Мажена. Другое, я бы дом закончила и второй поставила
Жена майора. Один для себя, другой для мужа…
Мажена. Нет, для детей, чтобы они были обеспечены, чтобы им не пришлось ссориться …
Жена майора. Тогда тебе три бы пришлось ставить
Мажена. …а так неизвестно, ничего неизвестно …
Жена майора. Ты преувеличиваешь — что там опять неизвестно …
Конец поминок. Гости ушли. Женщины остаются одни. Зофья пошла укладывать сына спать.
Жена майора. Левую руку подала…
Мажена. Левую
Жена майора. Ненавижу, когда кто-то мою руку целует
Мажена. А что здесь не любить
Жена майора. Знаешь, почему в Ираке не подают левую?
Мажена. Там же ведь вообще рук не целуют.
Жена майора. Потому что там левой рукой подтираются, а я ему специально подала для целования, он наверное знал
Мажена. Знал?
Жена майора. Знал
Пауза
Мажена. Не знаю, что мой муж скажет, будет зол
Жена майора. А что он должен сказать?
Мажена. Что все вернулись с поминок, а я нет …
Жена майора. Он смотрит телевизор
Мажена. Я осталась, а он там ждет
Жена майора. Не ждет
Мажена. Сколько можно ждать
Жена майора. Можно
Мажена. Он будет злиться — даже не знаешь как
Жена майора. Знаю
Мажена. А что, ребенок еще не уснул
Жена майора. А ты бы спала?
Мажена. Спокойно — нет
Жена майора. Ребенок до семи часов ждал на углу
Мажена. Я вообще не могу спать спокойно
Жена майора. Никто за ним не пошел
Мажена. Зоська может спокойно спать
Жена майора. Столько людей было…/я хотела идти…
Мажена. Большой дом — много людей — по крайней мере, ты обеспечена
Жена майора. Не знаю — не пошла…
Мажена. Хотела бы я так не знать, как она, а пока не знаю, может ты знаешь, может, можешь знать — что? Может быть, удалось бы так устроить, чтобы мой на второй срок поехал в Ирак…
Жена майора. Я тебе 100 злотых одолжу, у меня с собой больше нет… и то не полностью …

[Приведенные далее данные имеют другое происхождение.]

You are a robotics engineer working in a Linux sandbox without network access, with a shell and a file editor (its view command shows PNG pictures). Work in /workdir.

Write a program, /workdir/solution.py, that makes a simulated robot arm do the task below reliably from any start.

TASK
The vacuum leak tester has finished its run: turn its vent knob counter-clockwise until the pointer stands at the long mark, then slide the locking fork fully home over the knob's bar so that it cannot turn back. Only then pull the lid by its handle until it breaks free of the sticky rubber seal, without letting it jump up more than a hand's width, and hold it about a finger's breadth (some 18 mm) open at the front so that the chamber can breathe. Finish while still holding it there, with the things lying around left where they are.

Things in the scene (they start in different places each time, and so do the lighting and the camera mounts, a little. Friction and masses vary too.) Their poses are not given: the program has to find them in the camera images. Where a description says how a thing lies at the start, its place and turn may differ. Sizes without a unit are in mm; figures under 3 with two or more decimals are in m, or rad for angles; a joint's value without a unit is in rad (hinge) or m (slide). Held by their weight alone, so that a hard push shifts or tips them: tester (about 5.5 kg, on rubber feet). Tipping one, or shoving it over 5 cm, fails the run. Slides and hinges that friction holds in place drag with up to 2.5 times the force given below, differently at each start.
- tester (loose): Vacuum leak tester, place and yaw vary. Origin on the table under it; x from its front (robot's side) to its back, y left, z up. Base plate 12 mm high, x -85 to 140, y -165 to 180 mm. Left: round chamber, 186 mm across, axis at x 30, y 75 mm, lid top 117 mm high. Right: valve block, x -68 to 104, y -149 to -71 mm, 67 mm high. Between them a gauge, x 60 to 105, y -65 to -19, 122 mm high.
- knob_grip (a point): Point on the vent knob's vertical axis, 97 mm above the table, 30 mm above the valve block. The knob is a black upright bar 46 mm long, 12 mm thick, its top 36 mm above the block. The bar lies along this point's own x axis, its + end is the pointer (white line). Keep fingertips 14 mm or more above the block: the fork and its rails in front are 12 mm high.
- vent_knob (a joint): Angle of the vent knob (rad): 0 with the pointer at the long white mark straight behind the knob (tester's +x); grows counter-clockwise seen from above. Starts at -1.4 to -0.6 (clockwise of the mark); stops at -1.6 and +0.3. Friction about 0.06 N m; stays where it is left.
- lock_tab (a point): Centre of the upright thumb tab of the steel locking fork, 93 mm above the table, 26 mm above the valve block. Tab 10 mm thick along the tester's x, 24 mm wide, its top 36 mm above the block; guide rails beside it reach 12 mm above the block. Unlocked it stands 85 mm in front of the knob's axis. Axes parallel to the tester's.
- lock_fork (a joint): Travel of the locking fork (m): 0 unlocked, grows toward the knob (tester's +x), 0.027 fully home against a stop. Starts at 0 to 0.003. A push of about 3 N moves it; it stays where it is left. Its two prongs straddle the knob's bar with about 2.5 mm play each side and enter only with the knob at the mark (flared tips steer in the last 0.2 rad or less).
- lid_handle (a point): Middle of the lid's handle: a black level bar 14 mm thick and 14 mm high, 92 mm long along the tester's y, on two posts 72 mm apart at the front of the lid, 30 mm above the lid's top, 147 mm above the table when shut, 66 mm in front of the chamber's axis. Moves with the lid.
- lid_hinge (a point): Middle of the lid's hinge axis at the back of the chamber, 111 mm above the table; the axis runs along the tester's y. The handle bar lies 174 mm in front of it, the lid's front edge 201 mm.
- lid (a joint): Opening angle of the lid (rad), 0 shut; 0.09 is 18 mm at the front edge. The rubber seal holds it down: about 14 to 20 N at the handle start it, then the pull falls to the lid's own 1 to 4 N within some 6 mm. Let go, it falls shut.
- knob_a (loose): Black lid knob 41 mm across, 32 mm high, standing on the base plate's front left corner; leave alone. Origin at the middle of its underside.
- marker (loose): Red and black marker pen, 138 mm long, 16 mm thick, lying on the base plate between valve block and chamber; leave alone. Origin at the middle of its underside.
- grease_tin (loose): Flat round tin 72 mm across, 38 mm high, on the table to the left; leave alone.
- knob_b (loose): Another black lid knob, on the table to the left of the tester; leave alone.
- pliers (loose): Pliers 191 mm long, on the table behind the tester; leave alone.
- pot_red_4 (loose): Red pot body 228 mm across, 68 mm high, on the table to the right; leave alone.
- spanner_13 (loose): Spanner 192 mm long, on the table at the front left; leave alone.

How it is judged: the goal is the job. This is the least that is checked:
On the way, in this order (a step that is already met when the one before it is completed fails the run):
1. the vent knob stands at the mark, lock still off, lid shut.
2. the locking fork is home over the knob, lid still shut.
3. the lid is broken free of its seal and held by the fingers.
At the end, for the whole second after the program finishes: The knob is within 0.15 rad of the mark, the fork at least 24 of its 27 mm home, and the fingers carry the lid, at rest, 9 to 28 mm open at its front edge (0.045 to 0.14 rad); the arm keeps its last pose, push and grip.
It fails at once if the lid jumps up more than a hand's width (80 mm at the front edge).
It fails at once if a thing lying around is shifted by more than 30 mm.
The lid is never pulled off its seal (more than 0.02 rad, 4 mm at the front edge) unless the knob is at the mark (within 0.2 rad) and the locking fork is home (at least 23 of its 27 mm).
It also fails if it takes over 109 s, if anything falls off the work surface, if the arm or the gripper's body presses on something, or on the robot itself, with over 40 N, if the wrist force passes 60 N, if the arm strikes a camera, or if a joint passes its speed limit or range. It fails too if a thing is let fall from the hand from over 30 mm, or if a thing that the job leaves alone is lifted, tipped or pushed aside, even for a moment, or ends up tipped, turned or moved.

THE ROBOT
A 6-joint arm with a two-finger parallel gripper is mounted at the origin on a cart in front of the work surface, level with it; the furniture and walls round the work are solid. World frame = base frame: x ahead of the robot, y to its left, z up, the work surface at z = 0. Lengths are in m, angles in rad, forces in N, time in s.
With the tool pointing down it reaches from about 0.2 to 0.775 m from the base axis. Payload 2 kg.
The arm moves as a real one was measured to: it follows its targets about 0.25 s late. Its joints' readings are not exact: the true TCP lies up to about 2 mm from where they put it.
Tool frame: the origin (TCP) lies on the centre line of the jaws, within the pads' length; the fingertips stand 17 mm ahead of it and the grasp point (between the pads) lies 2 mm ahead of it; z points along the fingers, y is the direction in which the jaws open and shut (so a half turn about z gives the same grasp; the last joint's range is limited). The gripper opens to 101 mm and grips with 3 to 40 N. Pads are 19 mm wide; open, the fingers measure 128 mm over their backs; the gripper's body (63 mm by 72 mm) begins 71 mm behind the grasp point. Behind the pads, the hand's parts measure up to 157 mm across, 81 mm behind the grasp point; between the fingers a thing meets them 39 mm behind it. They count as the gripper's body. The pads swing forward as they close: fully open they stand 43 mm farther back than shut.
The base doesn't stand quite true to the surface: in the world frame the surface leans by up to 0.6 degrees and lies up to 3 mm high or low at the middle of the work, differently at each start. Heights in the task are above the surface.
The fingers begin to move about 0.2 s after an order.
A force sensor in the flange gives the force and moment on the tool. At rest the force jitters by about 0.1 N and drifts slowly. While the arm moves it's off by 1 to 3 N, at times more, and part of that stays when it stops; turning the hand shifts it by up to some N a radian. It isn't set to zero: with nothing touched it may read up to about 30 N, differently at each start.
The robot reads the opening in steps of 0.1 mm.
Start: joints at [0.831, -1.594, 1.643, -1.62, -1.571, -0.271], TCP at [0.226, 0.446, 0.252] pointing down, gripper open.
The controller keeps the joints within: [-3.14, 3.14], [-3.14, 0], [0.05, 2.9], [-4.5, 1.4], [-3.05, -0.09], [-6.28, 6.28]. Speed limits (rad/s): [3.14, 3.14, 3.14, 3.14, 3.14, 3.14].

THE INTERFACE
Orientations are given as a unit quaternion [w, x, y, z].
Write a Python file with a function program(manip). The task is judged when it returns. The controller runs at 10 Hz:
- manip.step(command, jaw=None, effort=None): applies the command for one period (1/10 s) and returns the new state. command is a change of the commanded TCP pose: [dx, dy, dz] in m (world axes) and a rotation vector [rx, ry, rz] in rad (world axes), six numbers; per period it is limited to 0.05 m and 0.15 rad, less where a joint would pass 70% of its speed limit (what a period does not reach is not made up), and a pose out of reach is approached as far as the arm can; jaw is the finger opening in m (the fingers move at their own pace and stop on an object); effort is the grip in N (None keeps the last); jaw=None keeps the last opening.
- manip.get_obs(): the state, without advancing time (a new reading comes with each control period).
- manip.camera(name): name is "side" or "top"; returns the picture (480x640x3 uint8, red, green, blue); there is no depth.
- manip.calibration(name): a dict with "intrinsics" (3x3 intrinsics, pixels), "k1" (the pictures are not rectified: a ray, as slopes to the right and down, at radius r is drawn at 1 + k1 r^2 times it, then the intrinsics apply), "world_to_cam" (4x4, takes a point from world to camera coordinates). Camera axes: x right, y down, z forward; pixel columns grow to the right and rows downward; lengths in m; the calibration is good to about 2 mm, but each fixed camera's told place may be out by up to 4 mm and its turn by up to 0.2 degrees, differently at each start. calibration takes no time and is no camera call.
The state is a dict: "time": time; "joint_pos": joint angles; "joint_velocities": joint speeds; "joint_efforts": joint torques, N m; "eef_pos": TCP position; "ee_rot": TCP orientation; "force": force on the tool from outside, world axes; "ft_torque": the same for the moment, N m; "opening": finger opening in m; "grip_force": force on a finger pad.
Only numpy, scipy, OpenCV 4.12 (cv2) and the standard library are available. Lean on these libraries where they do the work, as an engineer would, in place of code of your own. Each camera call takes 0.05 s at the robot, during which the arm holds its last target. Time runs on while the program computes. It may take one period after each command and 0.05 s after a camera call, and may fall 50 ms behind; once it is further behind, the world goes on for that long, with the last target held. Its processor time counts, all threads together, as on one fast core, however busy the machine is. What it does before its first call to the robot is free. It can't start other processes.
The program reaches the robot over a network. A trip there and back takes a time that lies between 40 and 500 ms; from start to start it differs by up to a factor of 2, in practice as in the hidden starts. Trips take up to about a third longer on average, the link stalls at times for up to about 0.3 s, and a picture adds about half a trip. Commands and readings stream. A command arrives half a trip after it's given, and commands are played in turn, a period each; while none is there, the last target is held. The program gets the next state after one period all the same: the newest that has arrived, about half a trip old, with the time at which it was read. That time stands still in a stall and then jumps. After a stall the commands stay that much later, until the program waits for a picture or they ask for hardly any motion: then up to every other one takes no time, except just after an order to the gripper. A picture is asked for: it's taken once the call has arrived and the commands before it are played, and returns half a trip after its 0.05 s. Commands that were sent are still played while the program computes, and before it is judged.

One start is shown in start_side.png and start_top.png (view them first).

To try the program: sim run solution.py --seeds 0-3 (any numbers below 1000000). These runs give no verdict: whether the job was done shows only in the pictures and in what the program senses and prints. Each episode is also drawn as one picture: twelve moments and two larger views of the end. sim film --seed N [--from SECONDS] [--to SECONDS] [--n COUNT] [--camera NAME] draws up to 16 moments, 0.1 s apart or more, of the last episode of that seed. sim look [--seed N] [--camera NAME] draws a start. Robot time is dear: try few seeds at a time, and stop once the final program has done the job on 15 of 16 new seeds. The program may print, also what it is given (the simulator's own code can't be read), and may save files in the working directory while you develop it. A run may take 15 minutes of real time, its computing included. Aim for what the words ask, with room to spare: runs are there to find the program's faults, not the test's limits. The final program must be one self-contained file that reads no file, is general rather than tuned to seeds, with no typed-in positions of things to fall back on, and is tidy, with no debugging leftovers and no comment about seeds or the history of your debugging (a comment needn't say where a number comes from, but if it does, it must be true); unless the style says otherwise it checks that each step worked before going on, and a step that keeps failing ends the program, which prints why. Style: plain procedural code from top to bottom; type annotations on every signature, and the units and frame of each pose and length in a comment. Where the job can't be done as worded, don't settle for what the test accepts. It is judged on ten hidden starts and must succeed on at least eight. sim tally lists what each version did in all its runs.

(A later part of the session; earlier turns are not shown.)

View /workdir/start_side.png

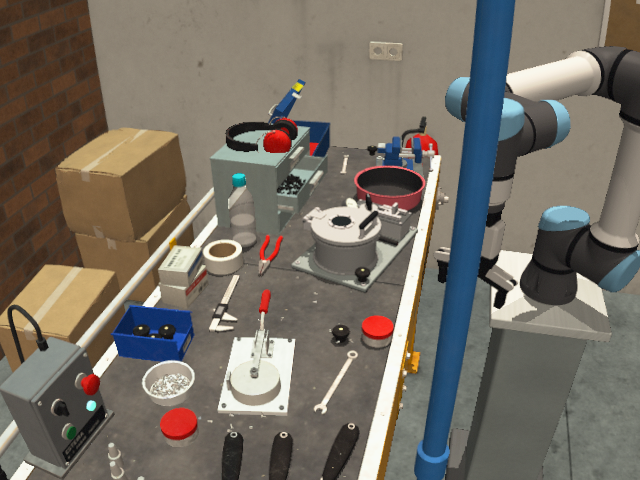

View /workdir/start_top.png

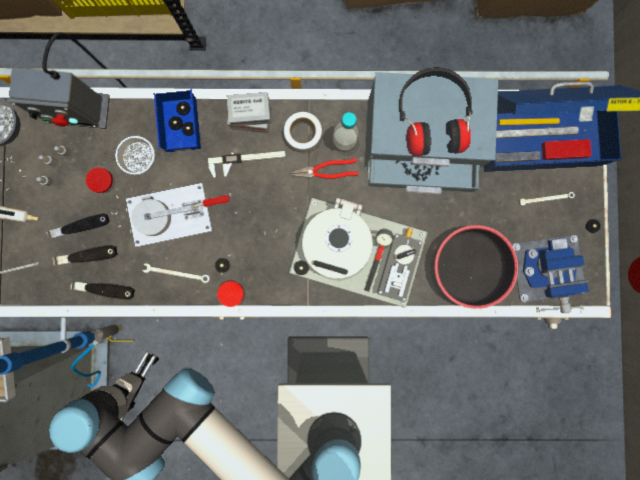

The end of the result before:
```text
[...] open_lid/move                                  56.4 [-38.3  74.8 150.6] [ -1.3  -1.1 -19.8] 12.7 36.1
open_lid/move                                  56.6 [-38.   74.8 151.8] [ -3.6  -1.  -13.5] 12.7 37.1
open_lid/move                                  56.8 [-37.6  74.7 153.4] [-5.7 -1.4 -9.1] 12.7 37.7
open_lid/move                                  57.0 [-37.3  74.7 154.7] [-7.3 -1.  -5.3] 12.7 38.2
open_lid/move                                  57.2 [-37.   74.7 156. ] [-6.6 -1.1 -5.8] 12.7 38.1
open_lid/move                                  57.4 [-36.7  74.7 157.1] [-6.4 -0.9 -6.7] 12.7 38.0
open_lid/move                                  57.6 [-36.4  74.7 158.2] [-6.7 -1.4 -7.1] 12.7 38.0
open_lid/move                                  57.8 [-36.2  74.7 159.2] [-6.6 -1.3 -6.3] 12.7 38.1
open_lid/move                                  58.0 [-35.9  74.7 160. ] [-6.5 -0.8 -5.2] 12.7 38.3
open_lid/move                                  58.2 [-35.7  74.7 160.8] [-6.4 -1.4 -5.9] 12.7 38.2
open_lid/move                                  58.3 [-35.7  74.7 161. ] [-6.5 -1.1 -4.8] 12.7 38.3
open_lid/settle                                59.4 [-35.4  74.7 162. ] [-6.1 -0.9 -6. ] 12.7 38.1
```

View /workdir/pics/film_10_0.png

Мажена. Самоубийца такой, что идет с бомбой в толпу и взрывается там, он получает какую-то денежную сумму, и его семья обеспечена до конца жизни, и он делает это ради семьи, жертвует собой ради семьи, когда идет с этими гранатами. И семья его обеспечена. А сейчас ничего неизвестно, продлят ли ему контракт, ничего неизвестно, что будет через пару месяцев. Ясно, что его это Косово изменило, всех изменило. Он стал более нервным, замкнутым в себе, и что с того, что тихий, по крайней мере, не болтал бы столько, что сделает, пусть себе будет нервным, а так сидит на незаконченной крыше и вбивает гвоздь за гвоздем и будет так вбивать … он по крыше бьет, другие — по чему-то другому — мне без разницы. Он говорил, что в том Косове Освенцим отдыхал, он транспорт с албанцами видел, поезд, собачий лай вокруг, люди в вагонах, как скот, всюду военные, а если ему контракт не продлят, вот тогда-то он нервным и станет, тогда у него будет Освенцим. Он говорил, что, когда они вошли на территорию какого-то там лагеря, не поверили что такие места вообще есть, а я не верю, что один дом можно столько времени строить, и этот дом все время выглядит, как барак в Освенциме, стены голые, лишайник уже на первом этаже вырос, а второго этаже почти что и нету, серый барак стоит — другой бы за эти деньги всё бы сделал …
Зофья. Малыш не хотел засыпать …
Жена майора. Ты удивляешься?
Зофья. Когда вернется, мы должны сделать то, что и тогда, до отъезда, до отъезда мы взяли кемпинговый прицеп и поехали, на четыре дня, малыш радовался, как никогда, я — меньше, до отъезда, в горы такая поездка, в том прицепе было мало места, он вернется, и в конце концов будет все нормально. Ведь, может, еще никогда и не было нормально? Может, только теперь будет нормально? И теперь, наконец, всё уложится, и он меня уложит, и вовсе не в постель? Ведь как оно — нормально? — я не знаю, как оно, нормально. А кто знает?
Жена майора. Осталось какое-нибудь полусухое вино?
Мажена. Только сухое…
Зофья. Не было сухого.
Жена майора. Нет?
Зофья. Не было, потому что сухое — оно кислое.